Episode 43: AI, Bias, and Capitalism — The Cost of Our Data
Artificial intelligence (AI) is often framed as a technological breakthrough. But behind the headlines is a deeper question: who owns the infrastructure shaping how we communicate, create, and understand truth?
In this episode of Art of Citizenry Podcast, we slow down the AI conversation to ask harder questions – not just about what these systems can do, but who built them, who profits from them, and what we give up by using them. Host, Manpreet Kaur Kalra is joined by Vauhini Vara, author of Searches: Selfhood in the Digital Age and longtime journalist covering Big Tech, to unpack the structural forces at play behind the AI boom.
Together, we explore how AI is less a neutral technology than a mirror of the economic and ideological forces that built it. A social system shaped by corporate incentives, embedded bias, and the quiet erosion of our ability to define truth for ourselves and what it means for all of us when the infrastructure shaping that truth is privately owned, profit-driven, and constantly learning from us.
This isn't a conversation with easy answers. It's about sitting with complexity, and the uncomfortable reality that opting out is rarely simple.
In this episode, we explore:
AI as a corporate product, not a neutral tool. Large language models (LLMs) like ChatGPT and Claude are expensive to build and maintain, which means they will always reflect the goals, values, and profit incentives of the companies behind them. When we treat AI's outputs as authoritative, we risk outsourcing our sense of truth to privately-owned, profit-driven infrastructure.
Language as labor. Writing isn't just output; it's expression, persuasion, and relationship. The monetization of language has made it a target for automation.

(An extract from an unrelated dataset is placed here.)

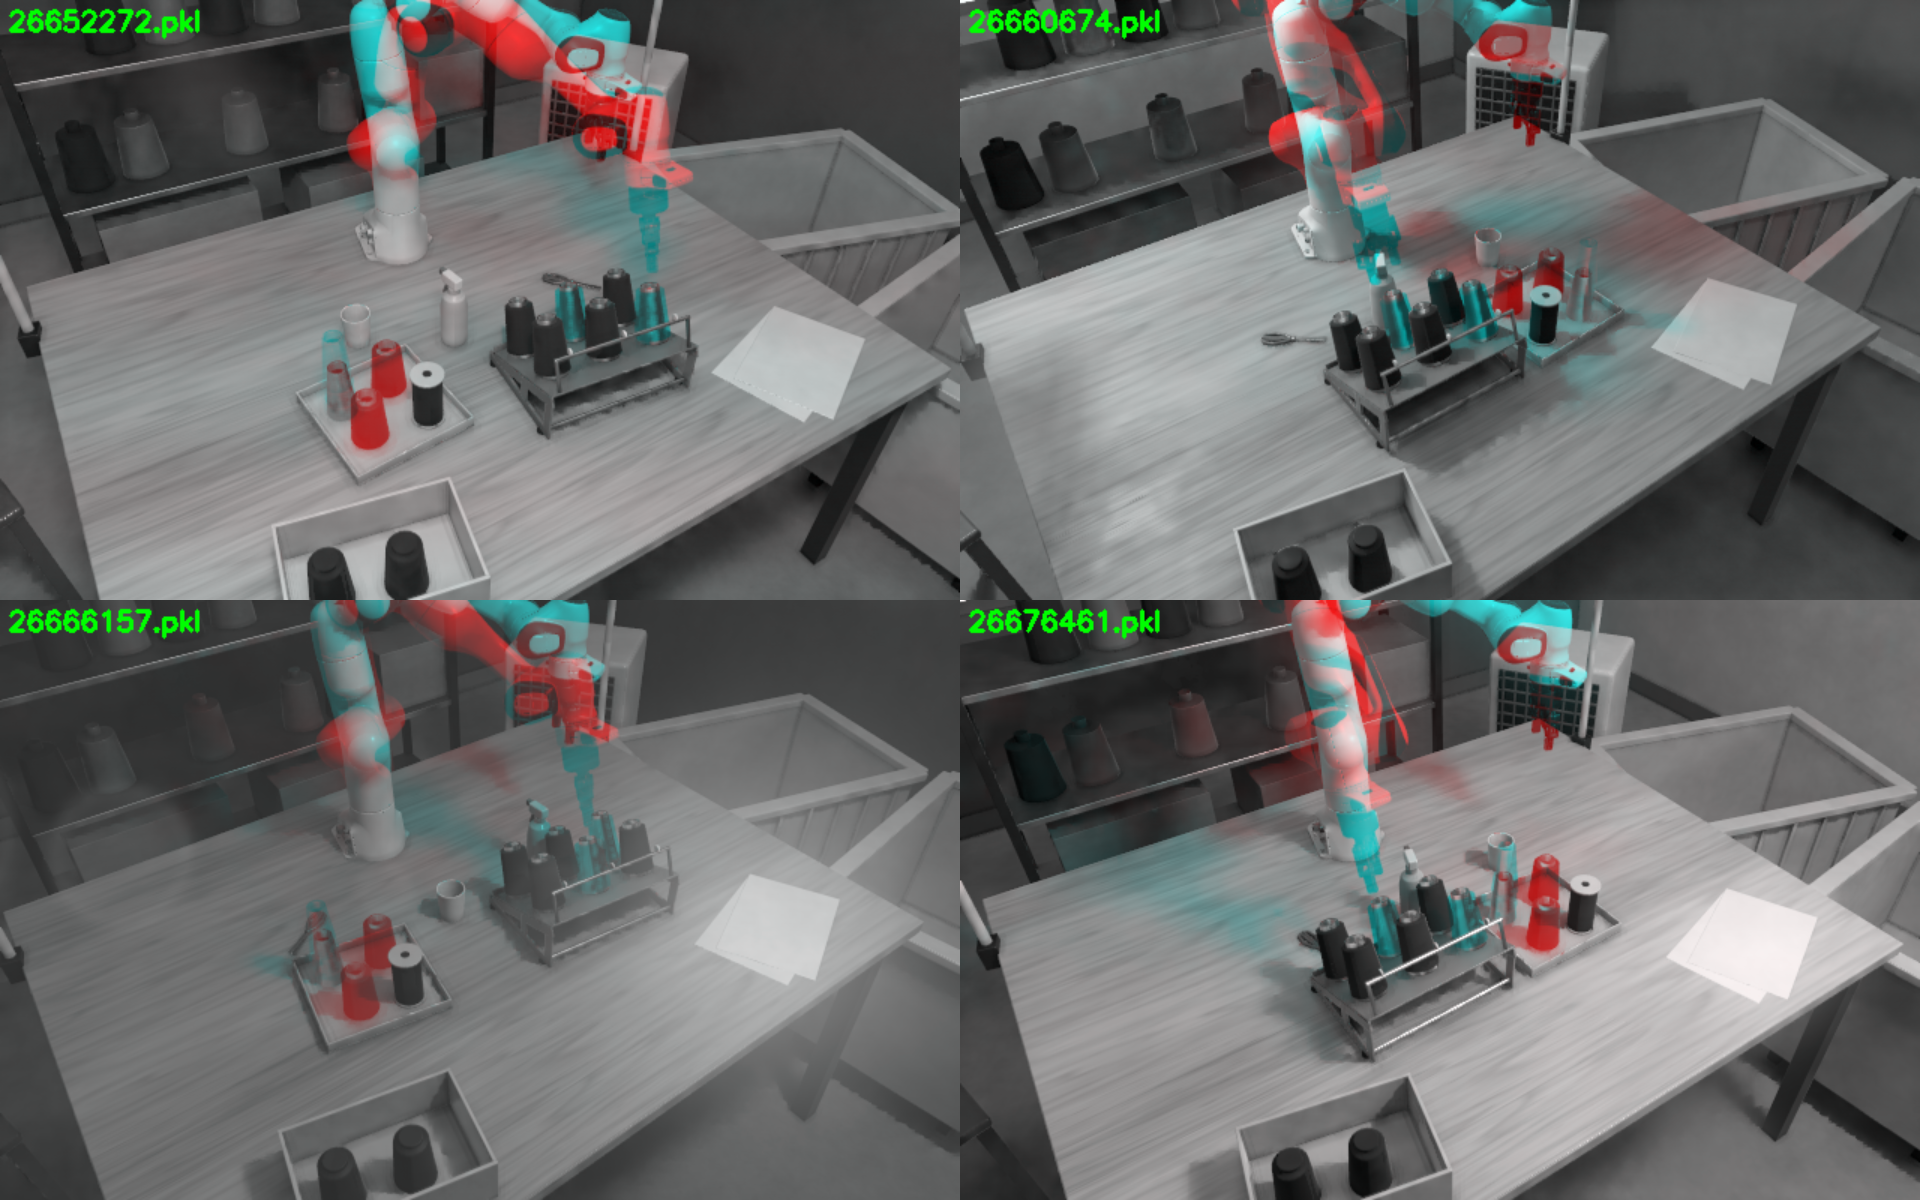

The legal landscape: copyright, consent, and accountability. We dig into the growing body of litigation around AI training data, including:
The New York Times v. OpenAI and Microsoft, a landmark copyright infringement lawsuit filed in late 2023.
Bartz v. Anthropic, a case brought forward by a group of writers against Anthropic, the makers of Claude alleging that the company used large quantities of scanned and pirated books to train its system.
AI Bias (beyond the obvious). Bias in AI isn't just about harmful outputs. It lives in training data, design decisions, corporate incentives, and moderation policies. We explore selection bias, stereotyping bias, and the ideological bias embedded in how these platforms are trained.
How platforms learn us. Vauhini shares how she deliberately preserves her Google search history and why that archive, while personally useful, also gives Google an intimate and monetizable portrait of her life. The same dynamic applies across Amazon, Meta, OpenAI, and beyond: unless legally prohibited (as in the EU), data collection is opt-in by default, and most people don't know to opt out.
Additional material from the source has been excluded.